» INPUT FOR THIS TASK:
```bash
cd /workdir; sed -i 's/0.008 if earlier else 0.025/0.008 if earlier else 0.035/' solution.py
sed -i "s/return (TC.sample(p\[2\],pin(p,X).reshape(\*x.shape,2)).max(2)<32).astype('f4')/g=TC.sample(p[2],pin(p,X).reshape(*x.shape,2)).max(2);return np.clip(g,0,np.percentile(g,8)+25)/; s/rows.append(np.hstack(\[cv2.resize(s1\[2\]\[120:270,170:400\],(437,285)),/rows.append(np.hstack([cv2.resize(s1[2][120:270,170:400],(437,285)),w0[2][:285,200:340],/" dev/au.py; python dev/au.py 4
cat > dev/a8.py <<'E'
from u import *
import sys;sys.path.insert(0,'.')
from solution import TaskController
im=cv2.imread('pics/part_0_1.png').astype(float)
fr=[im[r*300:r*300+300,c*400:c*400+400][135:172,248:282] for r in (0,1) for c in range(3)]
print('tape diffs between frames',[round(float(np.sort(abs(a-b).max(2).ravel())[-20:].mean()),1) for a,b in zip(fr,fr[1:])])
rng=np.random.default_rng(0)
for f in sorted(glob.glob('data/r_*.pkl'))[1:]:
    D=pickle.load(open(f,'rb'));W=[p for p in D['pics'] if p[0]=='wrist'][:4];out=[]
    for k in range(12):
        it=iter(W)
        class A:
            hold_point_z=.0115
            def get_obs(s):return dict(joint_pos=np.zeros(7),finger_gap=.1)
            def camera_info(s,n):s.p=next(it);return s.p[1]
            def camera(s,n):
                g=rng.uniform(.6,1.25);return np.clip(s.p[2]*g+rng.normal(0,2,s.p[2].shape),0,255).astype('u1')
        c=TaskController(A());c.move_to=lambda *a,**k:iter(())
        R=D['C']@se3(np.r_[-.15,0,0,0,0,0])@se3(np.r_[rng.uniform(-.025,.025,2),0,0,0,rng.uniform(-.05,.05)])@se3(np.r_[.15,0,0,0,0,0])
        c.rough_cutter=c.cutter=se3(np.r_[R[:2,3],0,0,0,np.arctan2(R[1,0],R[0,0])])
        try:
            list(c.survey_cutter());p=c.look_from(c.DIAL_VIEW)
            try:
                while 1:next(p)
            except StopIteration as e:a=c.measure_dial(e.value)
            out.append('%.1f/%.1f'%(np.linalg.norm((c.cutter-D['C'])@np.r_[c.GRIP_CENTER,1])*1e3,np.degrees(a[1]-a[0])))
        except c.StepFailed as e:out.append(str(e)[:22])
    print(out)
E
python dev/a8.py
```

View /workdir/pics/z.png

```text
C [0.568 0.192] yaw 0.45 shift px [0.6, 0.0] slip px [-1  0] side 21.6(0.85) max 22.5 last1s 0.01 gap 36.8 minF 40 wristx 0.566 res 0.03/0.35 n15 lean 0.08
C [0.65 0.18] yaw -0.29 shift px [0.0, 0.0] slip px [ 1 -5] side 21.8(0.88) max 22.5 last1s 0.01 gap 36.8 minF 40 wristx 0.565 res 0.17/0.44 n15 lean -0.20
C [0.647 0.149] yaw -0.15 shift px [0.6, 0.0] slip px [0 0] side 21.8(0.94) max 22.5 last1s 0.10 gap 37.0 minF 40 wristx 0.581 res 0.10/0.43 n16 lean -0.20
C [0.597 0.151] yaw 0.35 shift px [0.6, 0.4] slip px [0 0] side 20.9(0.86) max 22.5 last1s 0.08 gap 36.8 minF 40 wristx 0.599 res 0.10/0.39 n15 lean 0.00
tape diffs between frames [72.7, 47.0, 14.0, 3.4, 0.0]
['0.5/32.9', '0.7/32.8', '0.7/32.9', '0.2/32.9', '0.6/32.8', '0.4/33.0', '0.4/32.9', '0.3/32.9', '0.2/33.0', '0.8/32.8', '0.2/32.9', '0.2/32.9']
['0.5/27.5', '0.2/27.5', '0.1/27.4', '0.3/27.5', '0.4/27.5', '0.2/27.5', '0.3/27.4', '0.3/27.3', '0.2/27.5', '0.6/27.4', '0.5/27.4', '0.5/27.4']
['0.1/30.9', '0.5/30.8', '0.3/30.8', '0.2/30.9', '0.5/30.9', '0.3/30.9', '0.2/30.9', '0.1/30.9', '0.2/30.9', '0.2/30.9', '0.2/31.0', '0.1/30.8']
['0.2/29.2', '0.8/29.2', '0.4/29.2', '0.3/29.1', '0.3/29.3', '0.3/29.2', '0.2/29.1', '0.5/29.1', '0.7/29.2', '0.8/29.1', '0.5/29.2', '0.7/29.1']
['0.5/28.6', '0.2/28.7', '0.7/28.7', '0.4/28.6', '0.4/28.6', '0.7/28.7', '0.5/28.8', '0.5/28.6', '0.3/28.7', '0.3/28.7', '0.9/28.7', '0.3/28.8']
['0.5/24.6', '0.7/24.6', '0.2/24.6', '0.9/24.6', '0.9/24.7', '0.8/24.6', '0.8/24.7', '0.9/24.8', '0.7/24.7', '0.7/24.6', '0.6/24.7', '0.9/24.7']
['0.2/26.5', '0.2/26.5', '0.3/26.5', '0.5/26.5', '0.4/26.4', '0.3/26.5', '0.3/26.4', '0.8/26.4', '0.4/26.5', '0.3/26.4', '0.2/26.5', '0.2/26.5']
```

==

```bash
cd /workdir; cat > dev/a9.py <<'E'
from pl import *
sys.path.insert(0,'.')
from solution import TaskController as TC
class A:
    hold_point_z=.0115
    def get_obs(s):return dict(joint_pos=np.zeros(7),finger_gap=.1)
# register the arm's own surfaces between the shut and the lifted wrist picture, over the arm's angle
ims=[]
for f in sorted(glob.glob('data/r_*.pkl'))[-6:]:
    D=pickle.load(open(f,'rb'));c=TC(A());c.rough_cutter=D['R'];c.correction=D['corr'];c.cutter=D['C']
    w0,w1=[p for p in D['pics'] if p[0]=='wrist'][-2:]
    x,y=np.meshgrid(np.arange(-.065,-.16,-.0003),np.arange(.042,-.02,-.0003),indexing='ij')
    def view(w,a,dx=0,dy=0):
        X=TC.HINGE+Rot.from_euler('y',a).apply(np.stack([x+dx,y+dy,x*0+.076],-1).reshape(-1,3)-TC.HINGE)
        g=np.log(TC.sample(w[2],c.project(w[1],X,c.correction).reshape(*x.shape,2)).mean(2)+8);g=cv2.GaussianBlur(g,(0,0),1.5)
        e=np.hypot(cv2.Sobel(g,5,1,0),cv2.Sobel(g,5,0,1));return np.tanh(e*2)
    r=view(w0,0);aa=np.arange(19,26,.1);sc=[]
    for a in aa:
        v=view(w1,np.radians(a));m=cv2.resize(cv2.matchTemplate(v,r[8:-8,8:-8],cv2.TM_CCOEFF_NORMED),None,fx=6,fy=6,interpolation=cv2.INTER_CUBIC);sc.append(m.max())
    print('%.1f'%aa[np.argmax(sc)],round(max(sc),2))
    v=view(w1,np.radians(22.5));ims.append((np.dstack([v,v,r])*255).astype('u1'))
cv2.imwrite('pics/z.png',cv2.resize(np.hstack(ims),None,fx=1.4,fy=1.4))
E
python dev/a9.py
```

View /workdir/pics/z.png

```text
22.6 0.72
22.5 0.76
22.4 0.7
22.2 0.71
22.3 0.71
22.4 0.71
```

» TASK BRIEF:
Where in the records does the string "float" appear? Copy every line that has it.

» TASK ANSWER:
im=cv2.imread('pics/part_0_1.png').astype(float)
print('tape diffs between frames',[round(float(np.sort(abs(a-b).max(2).ravel())[-20:].mean()),1) for a,b in zip(fr,fr[1:])])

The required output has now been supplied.